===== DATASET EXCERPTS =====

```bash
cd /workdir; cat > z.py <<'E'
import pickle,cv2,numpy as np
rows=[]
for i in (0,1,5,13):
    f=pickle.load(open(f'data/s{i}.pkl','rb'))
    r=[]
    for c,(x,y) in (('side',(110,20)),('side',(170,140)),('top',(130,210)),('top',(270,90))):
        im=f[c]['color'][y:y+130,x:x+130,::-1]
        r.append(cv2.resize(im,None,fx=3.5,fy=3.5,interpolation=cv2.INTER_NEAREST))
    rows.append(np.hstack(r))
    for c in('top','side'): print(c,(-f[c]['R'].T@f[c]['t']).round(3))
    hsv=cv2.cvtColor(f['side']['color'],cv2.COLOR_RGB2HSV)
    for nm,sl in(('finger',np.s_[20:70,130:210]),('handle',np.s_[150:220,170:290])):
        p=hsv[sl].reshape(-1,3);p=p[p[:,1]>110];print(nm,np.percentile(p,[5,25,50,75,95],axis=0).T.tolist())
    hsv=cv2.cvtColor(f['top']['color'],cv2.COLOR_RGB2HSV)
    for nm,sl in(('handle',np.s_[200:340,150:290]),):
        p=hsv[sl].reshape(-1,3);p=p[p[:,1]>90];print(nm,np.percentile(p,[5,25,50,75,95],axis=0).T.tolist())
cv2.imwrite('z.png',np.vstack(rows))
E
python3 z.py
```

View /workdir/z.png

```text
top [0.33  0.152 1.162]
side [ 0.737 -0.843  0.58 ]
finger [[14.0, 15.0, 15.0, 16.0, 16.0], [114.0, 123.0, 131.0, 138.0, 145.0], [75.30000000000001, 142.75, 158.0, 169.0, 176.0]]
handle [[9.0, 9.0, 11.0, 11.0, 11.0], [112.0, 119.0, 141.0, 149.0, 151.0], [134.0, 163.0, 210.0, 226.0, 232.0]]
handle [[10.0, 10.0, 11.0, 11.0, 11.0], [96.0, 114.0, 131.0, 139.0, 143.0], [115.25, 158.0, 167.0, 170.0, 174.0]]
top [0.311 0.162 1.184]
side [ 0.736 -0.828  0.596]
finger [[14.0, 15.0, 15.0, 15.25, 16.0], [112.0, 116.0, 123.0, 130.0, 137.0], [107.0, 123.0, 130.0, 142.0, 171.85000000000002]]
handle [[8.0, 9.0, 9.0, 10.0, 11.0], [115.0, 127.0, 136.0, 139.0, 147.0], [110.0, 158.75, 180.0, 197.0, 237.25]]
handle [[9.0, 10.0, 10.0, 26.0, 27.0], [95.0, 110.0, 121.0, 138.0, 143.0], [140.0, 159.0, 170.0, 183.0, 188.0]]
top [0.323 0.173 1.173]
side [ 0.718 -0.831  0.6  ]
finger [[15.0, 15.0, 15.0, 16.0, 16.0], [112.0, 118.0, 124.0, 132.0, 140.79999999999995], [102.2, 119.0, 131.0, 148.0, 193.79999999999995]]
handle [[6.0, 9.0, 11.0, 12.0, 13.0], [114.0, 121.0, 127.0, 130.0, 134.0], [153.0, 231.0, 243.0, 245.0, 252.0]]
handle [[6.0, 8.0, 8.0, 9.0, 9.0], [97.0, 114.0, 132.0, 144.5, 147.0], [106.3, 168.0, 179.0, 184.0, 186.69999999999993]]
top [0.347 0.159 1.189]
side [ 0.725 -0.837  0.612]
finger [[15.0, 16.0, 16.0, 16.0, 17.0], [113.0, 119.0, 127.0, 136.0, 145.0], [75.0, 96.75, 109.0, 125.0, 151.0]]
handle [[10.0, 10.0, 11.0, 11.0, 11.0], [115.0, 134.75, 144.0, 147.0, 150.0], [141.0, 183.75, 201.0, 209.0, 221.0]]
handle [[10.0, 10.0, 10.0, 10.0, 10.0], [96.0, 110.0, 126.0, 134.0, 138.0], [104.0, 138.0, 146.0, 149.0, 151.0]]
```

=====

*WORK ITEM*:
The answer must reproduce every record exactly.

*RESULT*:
```bash
cd /workdir; cat > z.py <<'E'
import pickle,cv2,numpy as np
rows=[]
for i in (0,1,5,13):
    f=pickle.load(open(f'data/s{i}.pkl','rb'))
    r=[]
    for c,(x,y) in (('side',(110,20)),('side',(170,140)),('top',(130,210)),('top',(270,90))):
        im=f[c]['color'][y:y+130,x:x+130,::-1]
        r.append(cv2.resize(im,None,fx=3.5,fy=3.5,interpolation=cv2.INTER_NEAREST))
    rows.append(np.hstack(r))
    for c in('top','side'): print(c,(-f[c]['R'].T@f[c]['t']).round(3))
    hsv=cv2.cvtColor(f['side']['color'],cv2.COLOR_RGB2HSV)
    for nm,sl in(('finger',np.s_[20:70,130:210]),('handle',np.s_[150:220,170:290])):
        p=hsv[sl].reshape(-1,3);p=p[p[:,1]>110];print(nm,np.percentile(p,[5,25,50,75,95],axis=0).T.tolist())
    hsv=cv2.cvtColor(f['top']['color'],cv2.COLOR_RGB2HSV)
    for nm,sl in(('handle',np.s_[200:340,150:290]),):
        p=hsv[sl].reshape(-1,3);p=p[p[:,1]>90];print(nm,np.percentile(p,[5,25,50,75,95],axis=0).T.tolist())
cv2.imwrite('z.png',np.vstack(rows))
E
python3 z.py
```

View /workdir/z.png

```text
top [0.33  0.152 1.162]
side [ 0.737 -0.843  0.58 ]
finger [[14.0, 15.0, 15.0, 16.0, 16.0], [114.0, 123.0, 131.0, 138.0, 145.0], [75.30000000000001, 142.75, 158.0, 169.0, 176.0]]
handle [[9.0, 9.0, 11.0, 11.0, 11.0], [112.0, 119.0, 141.0, 149.0, 151.0], [134.0, 163.0, 210.0, 226.0, 232.0]]
handle [[10.0, 10.0, 11.0, 11.0, 11.0], [96.0, 114.0, 131.0, 139.0, 143.0], [115.25, 158.0, 167.0, 170.0, 174.0]]
top [0.311 0.162 1.184]
side [ 0.736 -0.828  0.596]
finger [[14.0, 15.0, 15.0, 15.25, 16.0], [112.0, 116.0, 123.0, 130.0, 137.0], [107.0, 123.0, 130.0, 142.0, 171.85000000000002]]
handle [[8.0, 9.0, 9.0, 10.0, 11.0], [115.0, 127.0, 136.0, 139.0, 147.0], [110.0, 158.75, 180.0, 197.0, 237.25]]
handle [[9.0, 10.0, 10.0, 26.0, 27.0], [95.0, 110.0, 121.0, 138.0, 143.0], [140.0, 159.0, 170.0, 183.0, 188.0]]
top [0.323 0.173 1.173]
side [ 0.718 -0.831  0.6  ]
finger [[15.0, 15.0, 15.0, 16.0, 16.0], [112.0, 118.0, 124.0, 132.0, 140.79999999999995], [102.2, 119.0, 131.0, 148.0, 193.79999999999995]]
handle [[6.0, 9.0, 11.0, 12.0, 13.0], [114.0, 121.0, 127.0, 130.0, 134.0], [153.0, 231.0, 243.0, 245.0, 252.0]]
handle [[6.0, 8.0, 8.0, 9.0, 9.0], [97.0, 114.0, 132.0, 144.5, 147.0], [106.3, 168.0, 179.0, 184.0, 186.69999999999993]]
top [0.347 0.159 1.189]
side [ 0.725 -0.837  0.612]
finger [[15.0, 16.0, 16.0, 16.0, 17.0], [113.0, 119.0, 127.0, 136.0, 145.0], [75.0, 96.75, 109.0, 125.0, 151.0]]
handle [[10.0, 10.0, 11.0, 11.0, 11.0], [115.0, 134.75, 144.0, 147.0, 150.0], [141.0, 183.75, 201.0, 209.0, 221.0]]
handle [[10.0, 10.0, 10.0, 10.0, 10.0], [96.0, 110.0, 126.0, 134.0, 138.0], [104.0, 138.0, 146.0, 149.0, 151.0]]
```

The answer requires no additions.